Let me give you a little experience I have gotten over the decades building and repairing firearms.
With the exception of some highly polished and rounded pins ( and some roll pins) and all non steel pins of course- the steel punch is the best and proper tool for the job.
That comes with several qualifiers though- any one of which is a game changer
Most "punch damage" I wind up repairing has come from the wrong type of punch used the wrong way. Not whether it is steel, brass or nylon.
A "pin" can be tapered ( inserted usually from right to left especially on European guns), have a catch or held by tension of parts ( and of course corrosion and deformation)
Some other pins are a light interference fit ( like the pivot pin on many doubles)- don't drive those, press them
Make sure your pin is correct as to type and there is no mechanical adverse binding thing like rust.

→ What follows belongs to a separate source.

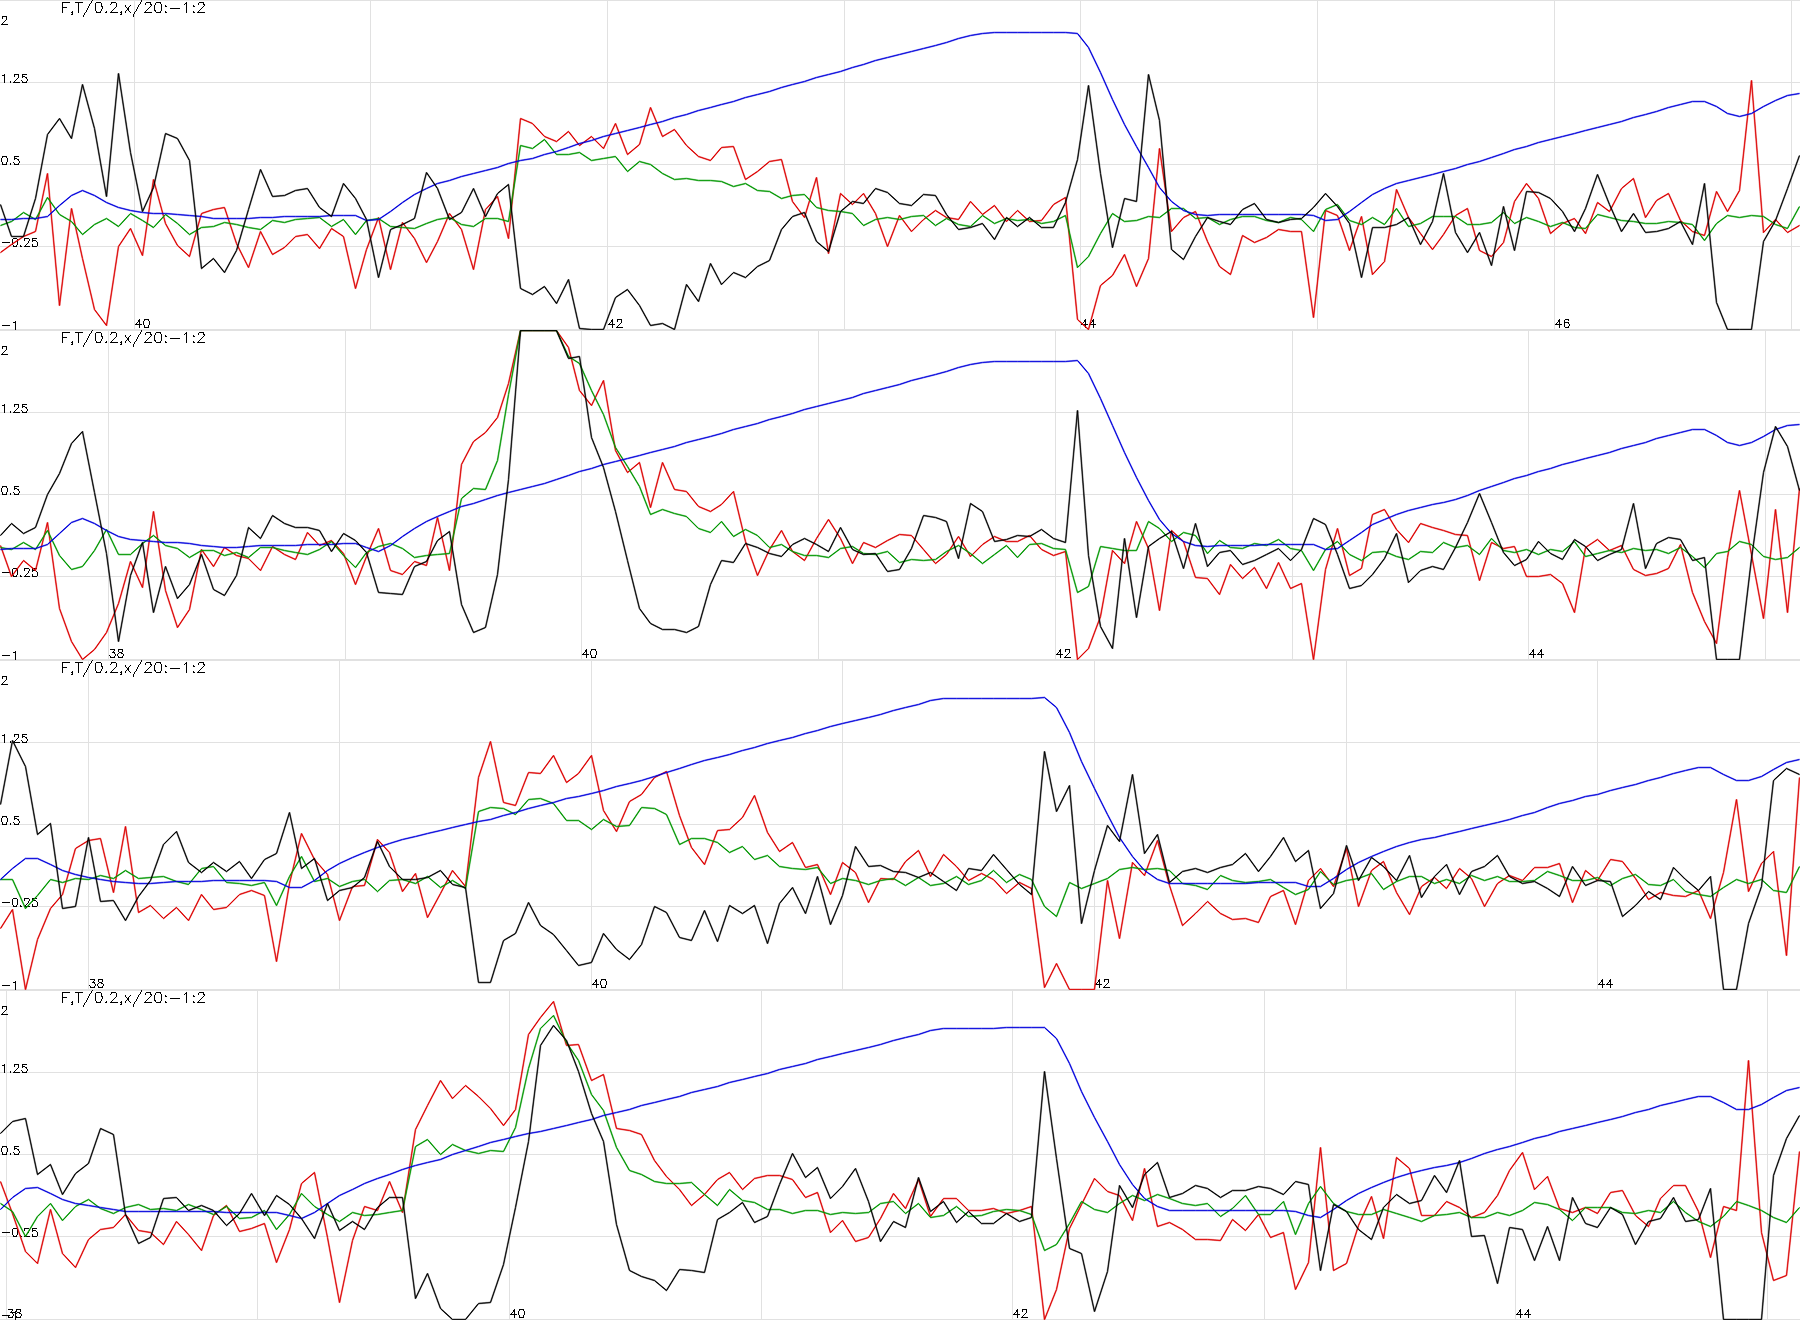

Use a "starter" punch for resistive (they are stubby and less flex)- when it moves- use a drift punch to drift it out.
Almost always, damaged pins come from damaged punches and improper technique- not the metal.
Ensure proper diameter and roundness, make sure you flatten tips with a jig and not by hand, don't hot grind and change temper or finish
Don't use or try to save bowed punches
Use the shortest punch for the job (minimize deflection)
Use the proper size ( just undersize from the diameter)
If its bound- don't beat- head to the press, something's wrong.
specialty head pins do require specialty punches- don't substitute or try to get by.
High end finishes will require a non marring layer ( brass can mess up many finishes too)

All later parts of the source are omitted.